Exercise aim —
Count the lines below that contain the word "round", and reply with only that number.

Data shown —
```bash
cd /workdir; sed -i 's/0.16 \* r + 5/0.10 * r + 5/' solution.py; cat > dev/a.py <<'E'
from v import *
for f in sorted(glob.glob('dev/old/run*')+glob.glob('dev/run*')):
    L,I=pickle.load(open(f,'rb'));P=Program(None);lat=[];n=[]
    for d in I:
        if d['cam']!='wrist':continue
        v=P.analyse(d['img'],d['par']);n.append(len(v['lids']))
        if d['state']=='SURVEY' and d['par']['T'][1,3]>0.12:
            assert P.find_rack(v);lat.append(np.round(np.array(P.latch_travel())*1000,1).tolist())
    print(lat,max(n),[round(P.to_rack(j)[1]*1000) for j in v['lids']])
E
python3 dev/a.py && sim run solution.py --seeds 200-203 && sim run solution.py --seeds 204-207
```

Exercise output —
2